Wandering Thoughts archives

2006-05-23

Link: Why overtime is bad for everyone

The really interesting bit of Why Crunch Mode Doesn't Work: 6 Lessons for me can be summed up in the lead-in:

There's a bottom-line reason most industries gave up crunch mode over 75 years ago: It's the single most expensive way there is to get the work done.

The article elaborates this, and makes for interesting reading. In the same area is Hours of Work in U.S. History, if one wants another set of data.

(Unfortunately I have lost where I got the first link from.)

links/OnCrunchMode written at 01:41:46; Add Comment

A defense of Unix that always irritates me

One of the things that some people like to trot out in defense of Unix is the old chestnut:

On Unix everything runs as a user process, so you never have blue screen of death reboots like you do with Windows; even if something goes wrong, it's just a user process and your system doesn't go down.

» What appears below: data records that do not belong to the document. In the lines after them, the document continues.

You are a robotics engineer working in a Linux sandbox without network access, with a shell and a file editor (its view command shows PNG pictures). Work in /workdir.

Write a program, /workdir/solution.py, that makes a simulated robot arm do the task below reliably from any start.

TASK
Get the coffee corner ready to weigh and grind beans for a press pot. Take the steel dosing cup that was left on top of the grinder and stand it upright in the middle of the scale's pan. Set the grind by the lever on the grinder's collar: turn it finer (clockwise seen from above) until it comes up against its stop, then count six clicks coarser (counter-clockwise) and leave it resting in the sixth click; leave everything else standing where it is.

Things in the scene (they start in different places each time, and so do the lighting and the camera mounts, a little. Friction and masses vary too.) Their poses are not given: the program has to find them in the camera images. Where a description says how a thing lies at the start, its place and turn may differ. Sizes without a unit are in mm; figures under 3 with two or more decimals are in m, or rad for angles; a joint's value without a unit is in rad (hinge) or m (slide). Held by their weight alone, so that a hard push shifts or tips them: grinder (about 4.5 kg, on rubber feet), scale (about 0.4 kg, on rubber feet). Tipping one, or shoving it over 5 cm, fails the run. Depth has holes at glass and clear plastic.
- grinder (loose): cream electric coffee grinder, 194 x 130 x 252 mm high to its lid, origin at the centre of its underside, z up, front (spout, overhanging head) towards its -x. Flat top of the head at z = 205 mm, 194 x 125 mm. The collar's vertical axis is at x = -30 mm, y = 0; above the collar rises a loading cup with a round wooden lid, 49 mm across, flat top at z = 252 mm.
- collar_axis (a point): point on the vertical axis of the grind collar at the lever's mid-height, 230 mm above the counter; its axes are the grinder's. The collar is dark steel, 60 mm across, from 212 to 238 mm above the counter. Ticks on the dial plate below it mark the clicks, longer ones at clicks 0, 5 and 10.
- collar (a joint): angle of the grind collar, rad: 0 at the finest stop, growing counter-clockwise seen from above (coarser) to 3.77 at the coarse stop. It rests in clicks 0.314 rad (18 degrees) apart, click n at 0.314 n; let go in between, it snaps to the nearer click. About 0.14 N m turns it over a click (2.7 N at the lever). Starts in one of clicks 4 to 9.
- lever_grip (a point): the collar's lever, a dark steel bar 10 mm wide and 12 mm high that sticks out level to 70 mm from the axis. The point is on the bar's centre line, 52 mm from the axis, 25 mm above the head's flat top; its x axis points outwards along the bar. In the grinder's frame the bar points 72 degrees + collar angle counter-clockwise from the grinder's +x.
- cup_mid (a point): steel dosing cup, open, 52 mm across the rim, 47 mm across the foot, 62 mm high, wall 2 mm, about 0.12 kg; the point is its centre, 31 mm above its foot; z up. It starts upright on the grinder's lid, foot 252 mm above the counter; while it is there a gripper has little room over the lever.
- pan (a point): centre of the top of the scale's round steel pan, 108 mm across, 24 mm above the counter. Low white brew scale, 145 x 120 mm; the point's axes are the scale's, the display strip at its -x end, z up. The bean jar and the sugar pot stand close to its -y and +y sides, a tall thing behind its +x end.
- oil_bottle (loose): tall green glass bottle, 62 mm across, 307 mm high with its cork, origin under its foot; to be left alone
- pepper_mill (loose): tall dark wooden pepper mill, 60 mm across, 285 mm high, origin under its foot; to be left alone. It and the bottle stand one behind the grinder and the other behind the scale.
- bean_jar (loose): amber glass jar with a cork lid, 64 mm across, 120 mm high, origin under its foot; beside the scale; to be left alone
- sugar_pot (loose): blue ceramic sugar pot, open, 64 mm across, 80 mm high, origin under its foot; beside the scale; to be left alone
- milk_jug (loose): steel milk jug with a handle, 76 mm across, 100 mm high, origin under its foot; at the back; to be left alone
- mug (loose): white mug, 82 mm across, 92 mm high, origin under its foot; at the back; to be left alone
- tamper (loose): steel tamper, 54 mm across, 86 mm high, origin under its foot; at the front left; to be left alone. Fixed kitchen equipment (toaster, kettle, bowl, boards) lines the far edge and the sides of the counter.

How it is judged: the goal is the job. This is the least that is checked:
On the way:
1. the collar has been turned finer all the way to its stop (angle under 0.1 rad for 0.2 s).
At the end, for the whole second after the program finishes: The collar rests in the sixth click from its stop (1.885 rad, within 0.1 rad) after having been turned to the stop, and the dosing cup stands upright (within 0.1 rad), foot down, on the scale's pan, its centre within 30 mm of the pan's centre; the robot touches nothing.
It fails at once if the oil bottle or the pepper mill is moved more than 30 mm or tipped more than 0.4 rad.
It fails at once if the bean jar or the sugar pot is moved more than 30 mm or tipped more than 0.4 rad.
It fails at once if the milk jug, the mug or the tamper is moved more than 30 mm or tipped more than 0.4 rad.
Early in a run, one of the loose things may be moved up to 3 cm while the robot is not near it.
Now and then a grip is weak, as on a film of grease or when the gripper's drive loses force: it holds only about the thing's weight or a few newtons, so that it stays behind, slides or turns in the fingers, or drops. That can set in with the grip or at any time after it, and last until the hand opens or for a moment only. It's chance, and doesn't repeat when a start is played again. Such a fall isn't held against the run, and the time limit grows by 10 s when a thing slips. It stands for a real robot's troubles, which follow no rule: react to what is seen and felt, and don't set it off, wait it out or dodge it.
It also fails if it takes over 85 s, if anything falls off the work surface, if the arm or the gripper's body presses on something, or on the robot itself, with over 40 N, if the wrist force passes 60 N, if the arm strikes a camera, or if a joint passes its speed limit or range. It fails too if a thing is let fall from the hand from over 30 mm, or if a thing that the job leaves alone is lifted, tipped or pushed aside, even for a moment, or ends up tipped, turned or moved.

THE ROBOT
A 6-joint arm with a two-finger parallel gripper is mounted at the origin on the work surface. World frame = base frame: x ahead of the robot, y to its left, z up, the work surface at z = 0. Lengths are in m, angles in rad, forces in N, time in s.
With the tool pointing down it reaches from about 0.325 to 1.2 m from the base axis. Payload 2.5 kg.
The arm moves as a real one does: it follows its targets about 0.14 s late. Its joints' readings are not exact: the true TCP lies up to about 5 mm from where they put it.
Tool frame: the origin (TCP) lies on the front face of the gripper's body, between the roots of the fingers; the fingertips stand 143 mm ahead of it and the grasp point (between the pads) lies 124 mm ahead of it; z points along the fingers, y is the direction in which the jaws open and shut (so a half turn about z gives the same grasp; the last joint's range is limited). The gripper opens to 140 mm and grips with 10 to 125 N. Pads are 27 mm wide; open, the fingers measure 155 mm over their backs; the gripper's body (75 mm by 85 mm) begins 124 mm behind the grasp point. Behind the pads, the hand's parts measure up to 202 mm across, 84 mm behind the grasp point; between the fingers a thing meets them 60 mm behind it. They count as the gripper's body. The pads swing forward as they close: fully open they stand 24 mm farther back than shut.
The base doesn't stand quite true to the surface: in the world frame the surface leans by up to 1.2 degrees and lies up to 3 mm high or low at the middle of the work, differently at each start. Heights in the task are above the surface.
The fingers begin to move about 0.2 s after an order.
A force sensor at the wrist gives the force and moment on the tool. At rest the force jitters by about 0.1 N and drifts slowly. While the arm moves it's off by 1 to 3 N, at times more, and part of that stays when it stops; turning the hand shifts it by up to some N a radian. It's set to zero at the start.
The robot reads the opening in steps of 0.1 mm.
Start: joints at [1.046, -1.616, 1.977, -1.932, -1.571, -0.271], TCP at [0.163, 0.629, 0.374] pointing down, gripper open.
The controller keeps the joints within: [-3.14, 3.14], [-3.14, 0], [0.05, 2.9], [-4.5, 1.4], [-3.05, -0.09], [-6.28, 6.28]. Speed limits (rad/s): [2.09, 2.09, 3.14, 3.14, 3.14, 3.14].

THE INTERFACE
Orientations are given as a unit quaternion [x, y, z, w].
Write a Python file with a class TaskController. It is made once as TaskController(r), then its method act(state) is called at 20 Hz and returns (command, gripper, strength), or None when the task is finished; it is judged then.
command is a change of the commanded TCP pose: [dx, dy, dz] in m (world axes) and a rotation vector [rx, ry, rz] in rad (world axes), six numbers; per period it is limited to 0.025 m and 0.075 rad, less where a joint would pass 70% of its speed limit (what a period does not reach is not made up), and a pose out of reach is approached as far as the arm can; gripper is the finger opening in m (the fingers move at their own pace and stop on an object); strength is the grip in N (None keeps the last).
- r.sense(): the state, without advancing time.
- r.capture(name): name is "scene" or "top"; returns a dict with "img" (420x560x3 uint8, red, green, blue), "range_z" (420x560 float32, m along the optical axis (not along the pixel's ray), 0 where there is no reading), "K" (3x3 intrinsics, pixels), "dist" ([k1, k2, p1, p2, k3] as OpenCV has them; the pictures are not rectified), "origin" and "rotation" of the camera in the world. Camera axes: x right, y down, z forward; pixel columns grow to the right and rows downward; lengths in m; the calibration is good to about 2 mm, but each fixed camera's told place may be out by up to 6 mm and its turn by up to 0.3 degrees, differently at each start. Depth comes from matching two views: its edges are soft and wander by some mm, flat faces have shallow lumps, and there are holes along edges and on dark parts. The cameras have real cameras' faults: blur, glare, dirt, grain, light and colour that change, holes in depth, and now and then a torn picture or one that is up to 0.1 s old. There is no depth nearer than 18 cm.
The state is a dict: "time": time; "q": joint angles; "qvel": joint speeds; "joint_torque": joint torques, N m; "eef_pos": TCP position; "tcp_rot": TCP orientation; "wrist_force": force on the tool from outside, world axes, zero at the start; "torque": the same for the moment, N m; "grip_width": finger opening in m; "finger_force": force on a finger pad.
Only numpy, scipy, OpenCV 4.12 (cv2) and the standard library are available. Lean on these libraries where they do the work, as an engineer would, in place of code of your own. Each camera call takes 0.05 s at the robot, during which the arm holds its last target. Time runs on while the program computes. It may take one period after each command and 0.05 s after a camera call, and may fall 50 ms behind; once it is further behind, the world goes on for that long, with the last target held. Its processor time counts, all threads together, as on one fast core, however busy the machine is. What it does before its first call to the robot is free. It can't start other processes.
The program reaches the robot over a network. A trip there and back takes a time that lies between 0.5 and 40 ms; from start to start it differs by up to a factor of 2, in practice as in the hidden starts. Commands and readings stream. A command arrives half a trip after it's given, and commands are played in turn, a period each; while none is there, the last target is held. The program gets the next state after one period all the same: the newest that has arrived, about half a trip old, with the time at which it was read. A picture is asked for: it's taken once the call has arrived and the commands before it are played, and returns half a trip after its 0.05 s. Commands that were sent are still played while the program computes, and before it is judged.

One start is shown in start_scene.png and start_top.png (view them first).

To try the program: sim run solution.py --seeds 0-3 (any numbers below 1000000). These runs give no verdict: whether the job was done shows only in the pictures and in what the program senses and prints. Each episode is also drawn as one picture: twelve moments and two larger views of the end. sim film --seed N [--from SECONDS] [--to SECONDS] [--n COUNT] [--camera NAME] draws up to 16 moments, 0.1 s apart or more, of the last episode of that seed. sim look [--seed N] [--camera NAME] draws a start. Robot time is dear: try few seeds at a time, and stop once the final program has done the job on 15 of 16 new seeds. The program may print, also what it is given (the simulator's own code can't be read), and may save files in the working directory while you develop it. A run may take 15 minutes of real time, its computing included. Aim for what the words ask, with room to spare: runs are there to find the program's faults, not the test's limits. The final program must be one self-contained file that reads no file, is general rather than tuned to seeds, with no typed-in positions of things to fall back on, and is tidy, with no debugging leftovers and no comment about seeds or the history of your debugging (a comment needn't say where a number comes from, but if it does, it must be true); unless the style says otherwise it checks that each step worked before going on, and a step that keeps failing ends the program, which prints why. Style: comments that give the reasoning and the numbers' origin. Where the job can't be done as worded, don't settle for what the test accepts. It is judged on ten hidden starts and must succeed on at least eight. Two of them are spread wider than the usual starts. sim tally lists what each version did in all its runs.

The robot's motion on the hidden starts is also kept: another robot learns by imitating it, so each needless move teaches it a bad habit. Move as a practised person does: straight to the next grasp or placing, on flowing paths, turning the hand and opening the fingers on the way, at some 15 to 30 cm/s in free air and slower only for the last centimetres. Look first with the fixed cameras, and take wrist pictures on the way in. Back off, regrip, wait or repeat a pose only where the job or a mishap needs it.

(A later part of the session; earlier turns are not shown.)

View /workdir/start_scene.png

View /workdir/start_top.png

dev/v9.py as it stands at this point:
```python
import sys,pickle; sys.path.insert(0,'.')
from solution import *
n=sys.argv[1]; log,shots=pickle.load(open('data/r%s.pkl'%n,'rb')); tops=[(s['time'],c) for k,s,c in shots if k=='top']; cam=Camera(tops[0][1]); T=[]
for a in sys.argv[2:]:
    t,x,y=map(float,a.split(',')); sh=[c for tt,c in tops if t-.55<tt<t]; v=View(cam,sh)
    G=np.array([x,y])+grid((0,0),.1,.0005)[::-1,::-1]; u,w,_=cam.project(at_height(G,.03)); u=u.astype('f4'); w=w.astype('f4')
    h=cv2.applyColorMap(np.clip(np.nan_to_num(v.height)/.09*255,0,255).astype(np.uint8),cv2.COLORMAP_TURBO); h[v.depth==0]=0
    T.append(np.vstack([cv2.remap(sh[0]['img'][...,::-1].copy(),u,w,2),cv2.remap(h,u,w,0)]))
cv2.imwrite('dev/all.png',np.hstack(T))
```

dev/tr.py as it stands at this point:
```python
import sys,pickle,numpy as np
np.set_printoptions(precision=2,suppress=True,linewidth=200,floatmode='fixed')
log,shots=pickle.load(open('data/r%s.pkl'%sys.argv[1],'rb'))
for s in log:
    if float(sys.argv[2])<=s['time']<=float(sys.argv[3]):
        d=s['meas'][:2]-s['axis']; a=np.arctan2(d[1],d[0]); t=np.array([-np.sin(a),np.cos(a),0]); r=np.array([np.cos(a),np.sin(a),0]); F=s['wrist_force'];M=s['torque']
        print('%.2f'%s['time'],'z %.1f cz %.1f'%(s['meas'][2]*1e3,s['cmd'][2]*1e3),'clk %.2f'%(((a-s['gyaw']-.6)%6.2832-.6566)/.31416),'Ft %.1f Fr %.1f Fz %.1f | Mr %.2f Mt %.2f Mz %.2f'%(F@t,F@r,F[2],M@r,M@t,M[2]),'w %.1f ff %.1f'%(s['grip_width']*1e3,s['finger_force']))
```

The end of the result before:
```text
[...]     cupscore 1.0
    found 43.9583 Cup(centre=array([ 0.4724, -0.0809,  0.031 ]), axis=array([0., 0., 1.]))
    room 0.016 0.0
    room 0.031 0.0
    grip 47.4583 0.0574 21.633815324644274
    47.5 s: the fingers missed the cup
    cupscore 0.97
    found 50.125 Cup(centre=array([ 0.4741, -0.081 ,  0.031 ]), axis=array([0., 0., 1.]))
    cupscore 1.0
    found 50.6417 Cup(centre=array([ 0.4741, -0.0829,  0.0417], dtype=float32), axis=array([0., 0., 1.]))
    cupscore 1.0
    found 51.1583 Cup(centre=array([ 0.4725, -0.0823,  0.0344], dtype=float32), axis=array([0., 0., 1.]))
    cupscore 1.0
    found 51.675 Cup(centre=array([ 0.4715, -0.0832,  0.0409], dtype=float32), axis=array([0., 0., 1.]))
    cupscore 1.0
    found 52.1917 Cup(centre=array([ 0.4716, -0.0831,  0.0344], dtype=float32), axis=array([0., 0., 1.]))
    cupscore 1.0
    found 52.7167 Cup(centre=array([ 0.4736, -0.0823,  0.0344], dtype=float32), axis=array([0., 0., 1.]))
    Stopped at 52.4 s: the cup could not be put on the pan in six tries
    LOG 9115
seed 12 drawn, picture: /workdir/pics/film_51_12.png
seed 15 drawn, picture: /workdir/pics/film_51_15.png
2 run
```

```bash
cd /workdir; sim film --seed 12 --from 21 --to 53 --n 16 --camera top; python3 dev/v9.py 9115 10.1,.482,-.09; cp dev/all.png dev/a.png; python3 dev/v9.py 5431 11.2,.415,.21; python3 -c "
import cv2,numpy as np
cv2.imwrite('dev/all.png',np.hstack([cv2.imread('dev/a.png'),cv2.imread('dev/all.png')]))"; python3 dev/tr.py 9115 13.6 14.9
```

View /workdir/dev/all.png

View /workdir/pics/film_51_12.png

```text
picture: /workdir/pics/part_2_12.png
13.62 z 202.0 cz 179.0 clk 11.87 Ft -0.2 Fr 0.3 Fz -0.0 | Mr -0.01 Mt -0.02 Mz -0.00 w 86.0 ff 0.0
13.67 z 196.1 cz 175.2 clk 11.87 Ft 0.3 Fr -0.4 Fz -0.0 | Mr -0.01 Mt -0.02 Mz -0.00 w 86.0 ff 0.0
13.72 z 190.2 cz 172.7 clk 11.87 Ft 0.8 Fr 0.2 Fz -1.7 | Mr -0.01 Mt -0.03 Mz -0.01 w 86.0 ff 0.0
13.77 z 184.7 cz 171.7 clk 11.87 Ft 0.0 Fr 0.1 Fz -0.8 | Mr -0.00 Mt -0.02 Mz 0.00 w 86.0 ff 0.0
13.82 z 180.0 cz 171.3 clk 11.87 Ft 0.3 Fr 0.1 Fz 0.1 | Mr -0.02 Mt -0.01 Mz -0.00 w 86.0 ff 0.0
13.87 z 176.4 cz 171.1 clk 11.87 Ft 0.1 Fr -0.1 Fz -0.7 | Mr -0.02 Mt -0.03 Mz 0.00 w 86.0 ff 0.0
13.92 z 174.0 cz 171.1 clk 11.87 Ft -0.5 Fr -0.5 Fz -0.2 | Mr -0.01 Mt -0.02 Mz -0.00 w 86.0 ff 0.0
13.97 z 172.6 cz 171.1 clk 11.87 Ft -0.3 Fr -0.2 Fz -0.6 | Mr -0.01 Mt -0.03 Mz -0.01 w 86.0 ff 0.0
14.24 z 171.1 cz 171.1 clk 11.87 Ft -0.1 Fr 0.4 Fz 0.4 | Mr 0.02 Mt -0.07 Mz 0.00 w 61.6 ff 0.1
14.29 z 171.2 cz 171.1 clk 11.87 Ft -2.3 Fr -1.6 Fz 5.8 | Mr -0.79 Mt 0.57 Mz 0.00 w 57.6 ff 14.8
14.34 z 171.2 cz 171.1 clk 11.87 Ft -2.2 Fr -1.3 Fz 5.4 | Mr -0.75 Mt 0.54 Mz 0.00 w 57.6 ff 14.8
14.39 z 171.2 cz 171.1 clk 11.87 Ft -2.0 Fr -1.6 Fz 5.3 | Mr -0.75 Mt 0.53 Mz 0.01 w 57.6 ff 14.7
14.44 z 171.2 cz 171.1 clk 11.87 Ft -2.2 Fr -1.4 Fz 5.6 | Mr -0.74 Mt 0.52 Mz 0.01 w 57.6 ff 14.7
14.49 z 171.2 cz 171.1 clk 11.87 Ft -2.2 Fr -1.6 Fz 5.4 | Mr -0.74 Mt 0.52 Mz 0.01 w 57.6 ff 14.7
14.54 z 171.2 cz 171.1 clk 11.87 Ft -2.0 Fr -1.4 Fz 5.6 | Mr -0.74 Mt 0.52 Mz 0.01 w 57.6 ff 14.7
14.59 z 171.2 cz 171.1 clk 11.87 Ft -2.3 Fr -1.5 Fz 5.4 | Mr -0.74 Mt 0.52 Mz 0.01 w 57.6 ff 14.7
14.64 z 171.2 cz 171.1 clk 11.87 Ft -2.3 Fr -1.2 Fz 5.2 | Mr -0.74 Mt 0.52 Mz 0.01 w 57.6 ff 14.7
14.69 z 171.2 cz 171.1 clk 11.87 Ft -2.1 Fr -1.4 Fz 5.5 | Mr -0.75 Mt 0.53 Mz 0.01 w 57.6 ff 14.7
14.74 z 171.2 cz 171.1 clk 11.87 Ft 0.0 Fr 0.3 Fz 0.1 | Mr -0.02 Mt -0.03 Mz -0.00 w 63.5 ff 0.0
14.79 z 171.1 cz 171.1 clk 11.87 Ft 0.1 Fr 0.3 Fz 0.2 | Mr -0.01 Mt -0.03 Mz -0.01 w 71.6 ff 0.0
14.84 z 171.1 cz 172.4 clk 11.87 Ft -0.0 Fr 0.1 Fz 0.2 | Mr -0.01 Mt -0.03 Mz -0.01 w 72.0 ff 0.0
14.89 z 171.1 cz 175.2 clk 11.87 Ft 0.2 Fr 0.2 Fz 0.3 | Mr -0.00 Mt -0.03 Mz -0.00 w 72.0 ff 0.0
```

I like Unix, but this sort of defense of it has always irritated the heck out of me. Ignoring how it can be false in practice, it's completely disingenuous.

For a desktop user there is very little difference between losing your entire session because the X server crashed and losing your entire session because your Windows machine rebooted. That your Unix machine hasn't really rebooted, and may even be showing you a happy pleasant login screen a few seconds later, is rather cold comfort.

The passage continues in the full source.